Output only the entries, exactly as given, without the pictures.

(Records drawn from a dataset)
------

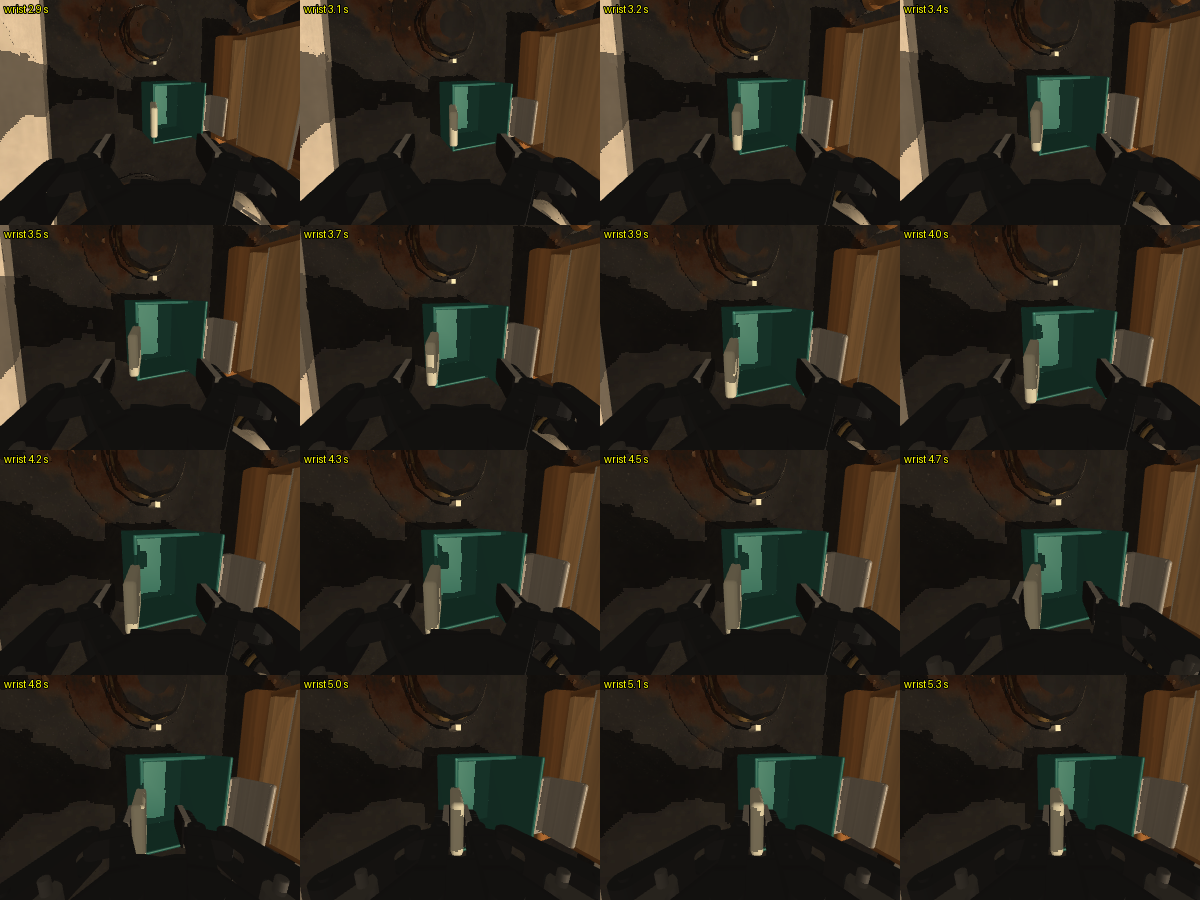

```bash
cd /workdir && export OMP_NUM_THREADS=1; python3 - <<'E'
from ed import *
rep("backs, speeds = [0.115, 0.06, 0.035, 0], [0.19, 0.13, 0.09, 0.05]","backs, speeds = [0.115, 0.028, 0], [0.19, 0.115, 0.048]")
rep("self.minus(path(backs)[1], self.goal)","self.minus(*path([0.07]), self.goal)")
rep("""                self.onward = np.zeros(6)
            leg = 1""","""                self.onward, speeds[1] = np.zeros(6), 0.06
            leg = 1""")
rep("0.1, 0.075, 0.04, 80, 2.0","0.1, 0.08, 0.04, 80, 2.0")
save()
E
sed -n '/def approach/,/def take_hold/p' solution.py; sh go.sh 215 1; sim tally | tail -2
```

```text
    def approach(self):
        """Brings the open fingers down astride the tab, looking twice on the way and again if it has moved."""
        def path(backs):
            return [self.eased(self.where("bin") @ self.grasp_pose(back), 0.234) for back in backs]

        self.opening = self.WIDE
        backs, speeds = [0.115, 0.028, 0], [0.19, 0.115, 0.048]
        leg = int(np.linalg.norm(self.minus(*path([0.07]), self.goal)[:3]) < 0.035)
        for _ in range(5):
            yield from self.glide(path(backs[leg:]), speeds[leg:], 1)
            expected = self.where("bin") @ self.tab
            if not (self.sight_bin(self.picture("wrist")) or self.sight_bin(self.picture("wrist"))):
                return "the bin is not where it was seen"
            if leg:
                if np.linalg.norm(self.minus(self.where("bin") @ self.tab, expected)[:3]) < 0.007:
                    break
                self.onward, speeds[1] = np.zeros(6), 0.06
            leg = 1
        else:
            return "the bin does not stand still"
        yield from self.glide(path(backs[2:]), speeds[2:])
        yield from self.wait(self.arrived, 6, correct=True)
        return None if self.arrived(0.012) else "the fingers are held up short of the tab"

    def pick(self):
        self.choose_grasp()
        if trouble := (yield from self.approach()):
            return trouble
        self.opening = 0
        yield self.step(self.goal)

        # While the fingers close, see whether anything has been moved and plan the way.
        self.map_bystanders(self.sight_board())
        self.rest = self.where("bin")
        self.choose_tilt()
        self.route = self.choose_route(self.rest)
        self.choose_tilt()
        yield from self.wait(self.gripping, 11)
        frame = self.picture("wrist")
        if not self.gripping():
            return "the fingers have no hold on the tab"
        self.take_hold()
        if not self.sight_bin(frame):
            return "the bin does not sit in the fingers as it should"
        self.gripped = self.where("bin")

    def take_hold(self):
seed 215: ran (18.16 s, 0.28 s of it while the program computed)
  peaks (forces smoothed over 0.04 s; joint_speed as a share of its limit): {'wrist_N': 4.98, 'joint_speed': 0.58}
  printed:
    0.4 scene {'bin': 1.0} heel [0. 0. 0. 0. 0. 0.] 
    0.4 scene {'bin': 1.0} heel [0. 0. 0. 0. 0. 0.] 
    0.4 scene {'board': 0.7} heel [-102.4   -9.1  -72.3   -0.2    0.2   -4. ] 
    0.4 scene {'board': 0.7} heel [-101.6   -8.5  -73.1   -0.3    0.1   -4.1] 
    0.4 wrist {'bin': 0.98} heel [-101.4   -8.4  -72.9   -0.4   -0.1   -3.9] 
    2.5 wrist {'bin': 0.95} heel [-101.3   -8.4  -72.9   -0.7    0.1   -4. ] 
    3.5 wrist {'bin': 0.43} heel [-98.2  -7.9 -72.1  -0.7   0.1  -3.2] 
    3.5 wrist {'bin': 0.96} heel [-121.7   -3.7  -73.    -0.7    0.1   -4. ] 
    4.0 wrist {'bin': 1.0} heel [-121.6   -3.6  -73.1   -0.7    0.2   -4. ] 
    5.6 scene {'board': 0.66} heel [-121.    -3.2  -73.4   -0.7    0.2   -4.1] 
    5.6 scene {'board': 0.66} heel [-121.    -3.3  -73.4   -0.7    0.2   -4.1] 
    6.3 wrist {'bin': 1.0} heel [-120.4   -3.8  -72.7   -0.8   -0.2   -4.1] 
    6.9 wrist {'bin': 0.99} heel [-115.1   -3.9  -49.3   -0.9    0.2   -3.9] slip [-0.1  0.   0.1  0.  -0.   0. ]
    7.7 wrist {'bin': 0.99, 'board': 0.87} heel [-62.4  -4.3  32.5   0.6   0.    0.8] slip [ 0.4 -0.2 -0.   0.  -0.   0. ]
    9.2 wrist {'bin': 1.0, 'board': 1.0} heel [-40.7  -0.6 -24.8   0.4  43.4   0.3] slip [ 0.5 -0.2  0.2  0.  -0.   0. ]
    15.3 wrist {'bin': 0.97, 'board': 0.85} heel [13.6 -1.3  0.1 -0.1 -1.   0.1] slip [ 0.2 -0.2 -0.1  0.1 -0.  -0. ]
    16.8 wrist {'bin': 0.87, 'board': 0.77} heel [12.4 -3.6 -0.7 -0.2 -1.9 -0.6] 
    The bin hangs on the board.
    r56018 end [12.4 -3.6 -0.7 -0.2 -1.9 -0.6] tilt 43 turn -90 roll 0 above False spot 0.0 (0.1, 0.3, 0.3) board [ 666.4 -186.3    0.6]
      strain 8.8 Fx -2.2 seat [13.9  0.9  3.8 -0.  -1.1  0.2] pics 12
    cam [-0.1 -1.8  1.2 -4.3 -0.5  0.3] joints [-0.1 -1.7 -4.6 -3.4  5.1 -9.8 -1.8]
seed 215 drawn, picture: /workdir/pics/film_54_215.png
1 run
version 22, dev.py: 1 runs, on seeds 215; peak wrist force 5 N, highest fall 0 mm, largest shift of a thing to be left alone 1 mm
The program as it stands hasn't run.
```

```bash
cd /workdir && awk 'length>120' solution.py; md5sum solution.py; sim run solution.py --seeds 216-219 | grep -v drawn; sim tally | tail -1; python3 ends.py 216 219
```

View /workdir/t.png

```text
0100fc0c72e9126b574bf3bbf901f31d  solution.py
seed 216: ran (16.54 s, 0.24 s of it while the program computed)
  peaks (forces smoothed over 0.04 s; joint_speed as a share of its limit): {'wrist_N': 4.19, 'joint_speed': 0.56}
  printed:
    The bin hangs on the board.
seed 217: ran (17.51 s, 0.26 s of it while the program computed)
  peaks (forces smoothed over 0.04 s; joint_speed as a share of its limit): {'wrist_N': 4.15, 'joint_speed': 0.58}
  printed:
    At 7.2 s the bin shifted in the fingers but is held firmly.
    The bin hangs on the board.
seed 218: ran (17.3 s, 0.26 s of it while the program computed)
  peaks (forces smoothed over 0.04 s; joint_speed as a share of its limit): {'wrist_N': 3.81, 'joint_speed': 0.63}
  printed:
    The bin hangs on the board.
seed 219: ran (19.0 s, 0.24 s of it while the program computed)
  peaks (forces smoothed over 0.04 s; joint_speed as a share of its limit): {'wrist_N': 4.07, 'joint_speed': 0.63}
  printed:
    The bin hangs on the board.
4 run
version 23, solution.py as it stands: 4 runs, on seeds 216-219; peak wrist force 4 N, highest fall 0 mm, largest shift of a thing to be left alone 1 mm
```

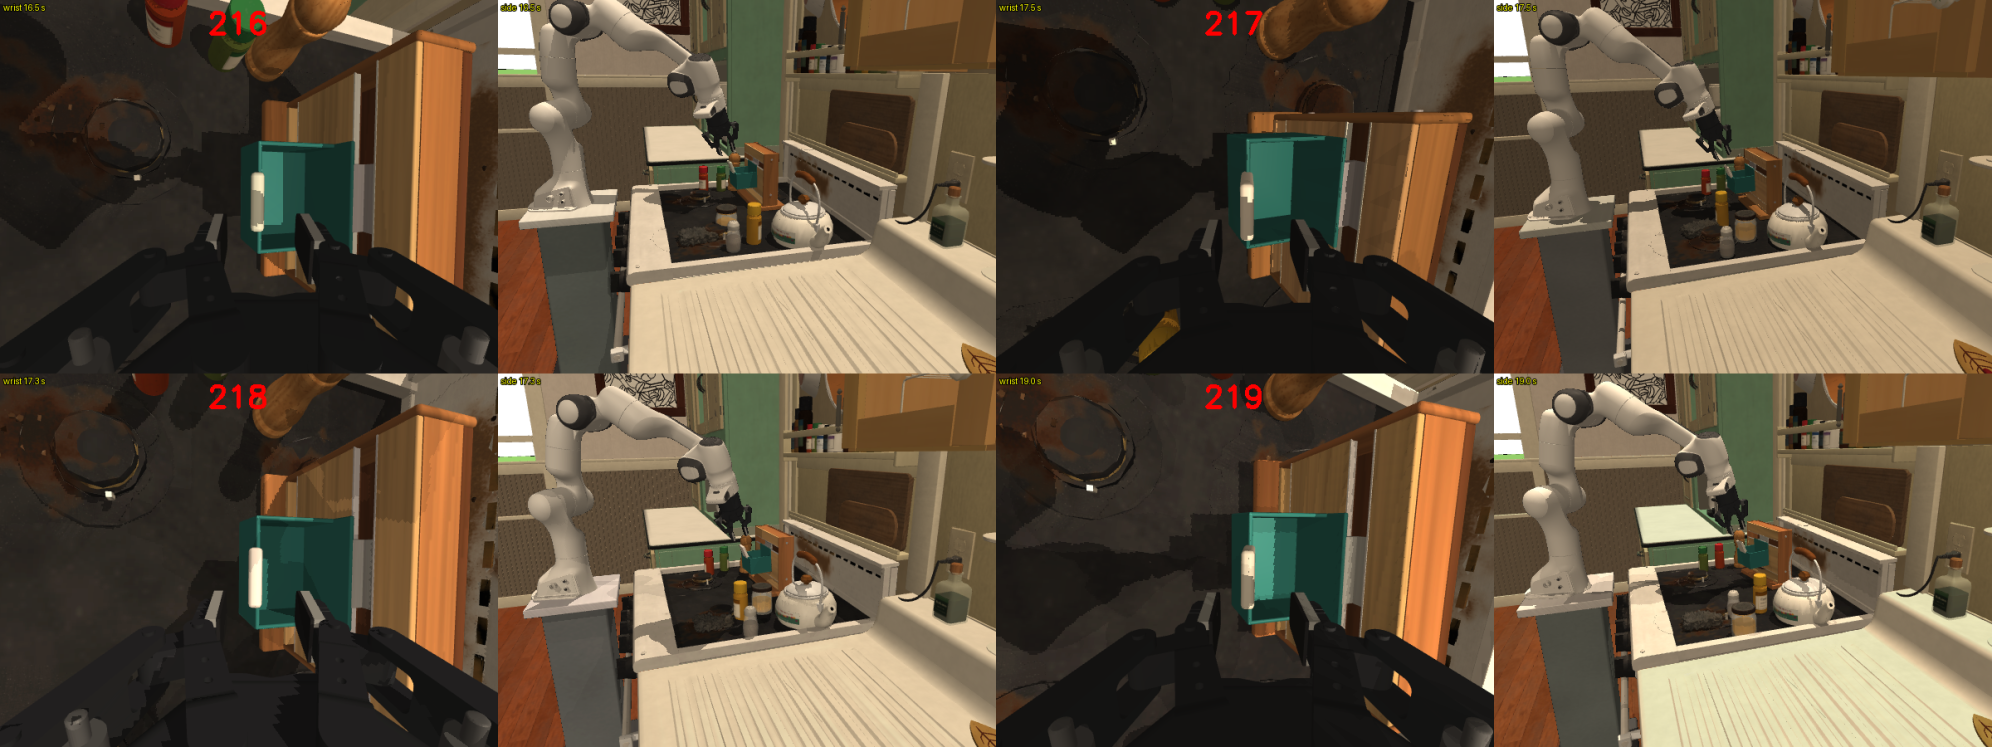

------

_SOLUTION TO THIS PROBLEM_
```bash
cd /workdir && export OMP_NUM_THREADS=1; python3 - <<'E'
from ed import *
rep("backs, speeds = [0.115, 0.06, 0.035, 0], [0.19, 0.13, 0.09, 0.05]","backs, speeds = [0.115, 0.028, 0], [0.19, 0.115, 0.048]")
rep("self.minus(path(backs)[1], self.goal)","self.minus(*path([0.07]), self.goal)")
rep("""                self.onward = np.zeros(6)
            leg = 1""","""                self.onward, speeds[1] = np.zeros(6), 0.06
            leg = 1""")
rep("0.1, 0.075, 0.04, 80, 2.0","0.1, 0.08, 0.04, 80, 2.0")
save()
E
sed -n '/def approach/,/def take_hold/p' solution.py; sh go.sh 215 1; sim tally | tail -2
```

```text
    def approach(self):
        """Brings the open fingers down astride the tab, looking twice on the way and again if it has moved."""
        def path(backs):
            return [self.eased(self.where("bin") @ self.grasp_pose(back), 0.234) for back in backs]

        self.opening = self.WIDE
        backs, speeds = [0.115, 0.028, 0], [0.19, 0.115, 0.048]
        leg = int(np.linalg.norm(self.minus(*path([0.07]), self.goal)[:3]) < 0.035)
        for _ in range(5):
            yield from self.glide(path(backs[leg:]), speeds[leg:], 1)
            expected = self.where("bin") @ self.tab
            if not (self.sight_bin(self.picture("wrist")) or self.sight_bin(self.picture("wrist"))):
                return "the bin is not where it was seen"
            if leg:
                if np.linalg.norm(self.minus(self.where("bin") @ self.tab, expected)[:3]) < 0.007:
                    break
                self.onward, speeds[1] = np.zeros(6), 0.06
            leg = 1
        else:
            return "the bin does not stand still"
        yield from self.glide(path(backs[2:]), speeds[2:])
        yield from self.wait(self.arrived, 6, correct=True)
        return None if self.arrived(0.012) else "the fingers are held up short of the tab"

    def pick(self):
        self.choose_grasp()
        if trouble := (yield from self.approach()):
            return trouble
        self.opening = 0
        yield self.step(self.goal)

        # While the fingers close, see whether anything has been moved and plan the way.
        self.map_bystanders(self.sight_board())
        self.rest = self.where("bin")
        self.choose_tilt()
        self.route = self.choose_route(self.rest)
        self.choose_tilt()
        yield from self.wait(self.gripping, 11)
        frame = self.picture("wrist")
        if not self.gripping():
            return "the fingers have no hold on the tab"
        self.take_hold()
        if not self.sight_bin(frame):
            return "the bin does not sit in the fingers as it should"
        self.gripped = self.where("bin")

    def take_hold(self):
seed 215: ran (18.16 s, 0.28 s of it while the program computed)
  peaks (forces smoothed over 0.04 s; joint_speed as a share of its limit): {'wrist_N': 4.98, 'joint_speed': 0.58}
  printed:
    0.4 scene {'bin': 1.0} heel [0. 0. 0. 0. 0. 0.] 
    0.4 scene {'bin': 1.0} heel [0. 0. 0. 0. 0. 0.] 
    0.4 scene {'board': 0.7} heel [-102.4   -9.1  -72.3   -0.2    0.2   -4. ] 
    0.4 scene {'board': 0.7} heel [-101.6   -8.5  -73.1   -0.3    0.1   -4.1] 
    0.4 wrist {'bin': 0.98} heel [-101.4   -8.4  -72.9   -0.4   -0.1   -3.9] 
    2.5 wrist {'bin': 0.95} heel [-101.3   -8.4  -72.9   -0.7    0.1   -4. ] 
    3.5 wrist {'bin': 0.43} heel [-98.2  -7.9 -72.1  -0.7   0.1  -3.2] 
    3.5 wrist {'bin': 0.96} heel [-121.7   -3.7  -73.    -0.7    0.1   -4. ] 
    4.0 wrist {'bin': 1.0} heel [-121.6   -3.6  -73.1   -0.7    0.2   -4. ] 
    5.6 scene {'board': 0.66} heel [-121.    -3.2  -73.4   -0.7    0.2   -4.1] 
    5.6 scene {'board': 0.66} heel [-121.    -3.3  -73.4   -0.7    0.2   -4.1] 
    6.3 wrist {'bin': 1.0} heel [-120.4   -3.8  -72.7   -0.8   -0.2   -4.1] 
    6.9 wrist {'bin': 0.99} heel [-115.1   -3.9  -49.3   -0.9    0.2   -3.9] slip [-0.1  0.   0.1  0.  -0.   0. ]
    7.7 wrist {'bin': 0.99, 'board': 0.87} heel [-62.4  -4.3  32.5   0.6   0.    0.8] slip [ 0.4 -0.2 -0.   0.  -0.   0. ]
    9.2 wrist {'bin': 1.0, 'board': 1.0} heel [-40.7  -0.6 -24.8   0.4  43.4   0.3] slip [ 0.5 -0.2  0.2  0.  -0.   0. ]
    15.3 wrist {'bin': 0.97, 'board': 0.85} heel [13.6 -1.3  0.1 -0.1 -1.   0.1] slip [ 0.2 -0.2 -0.1  0.1 -0.  -0. ]
    16.8 wrist {'bin': 0.87, 'board': 0.77} heel [12.4 -3.6 -0.7 -0.2 -1.9 -0.6] 
    The bin hangs on the board.
    r56018 end [12.4 -3.6 -0.7 -0.2 -1.9 -0.6] tilt 43 turn -90 roll 0 above False spot 0.0 (0.1, 0.3, 0.3) board [ 666.4 -186.3    0.6]
      strain 8.8 Fx -2.2 seat [13.9  0.9  3.8 -0.  -1.1  0.2] pics 12
    cam [-0.1 -1.8  1.2 -4.3 -0.5  0.3] joints [-0.1 -1.7 -4.6 -3.4  5.1 -9.8 -1.8]
seed 215 drawn, picture: /workdir/pics/film_54_215.png
1 run
version 22, dev.py: 1 runs, on seeds 215; peak wrist force 5 N, highest fall 0 mm, largest shift of a thing to be left alone 1 mm
The program as it stands hasn't run.
```

```bash
cd /workdir && awk 'length>120' solution.py; md5sum solution.py; sim run solution.py --seeds 216-219 | grep -v drawn; sim tally | tail -1; python3 ends.py 216 219
```

View /workdir/t.png

```text
0100fc0c72e9126b574bf3bbf901f31d  solution.py
seed 216: ran (16.54 s, 0.24 s of it while the program computed)
  peaks (forces smoothed over 0.04 s; joint_speed as a share of its limit): {'wrist_N': 4.19, 'joint_speed': 0.56}
  printed:
    The bin hangs on the board.
seed 217: ran (17.51 s, 0.26 s of it while the program computed)
  peaks (forces smoothed over 0.04 s; joint_speed as a share of its limit): {'wrist_N': 4.15, 'joint_speed': 0.58}
  printed:
    At 7.2 s the bin shifted in the fingers but is held firmly.
    The bin hangs on the board.
seed 218: ran (17.3 s, 0.26 s of it while the program computed)
  peaks (forces smoothed over 0.04 s; joint_speed as a share of its limit): {'wrist_N': 3.81, 'joint_speed': 0.63}
  printed:
    The bin hangs on the board.
seed 219: ran (19.0 s, 0.24 s of it while the program computed)
  peaks (forces smoothed over 0.04 s; joint_speed as a share of its limit): {'wrist_N': 4.07, 'joint_speed': 0.63}
  printed:
    The bin hangs on the board.
4 run
version 23, solution.py as it stands: 4 runs, on seeds 216-219; peak wrist force 4 N, highest fall 0 mm, largest shift of a thing to be left alone 1 mm
```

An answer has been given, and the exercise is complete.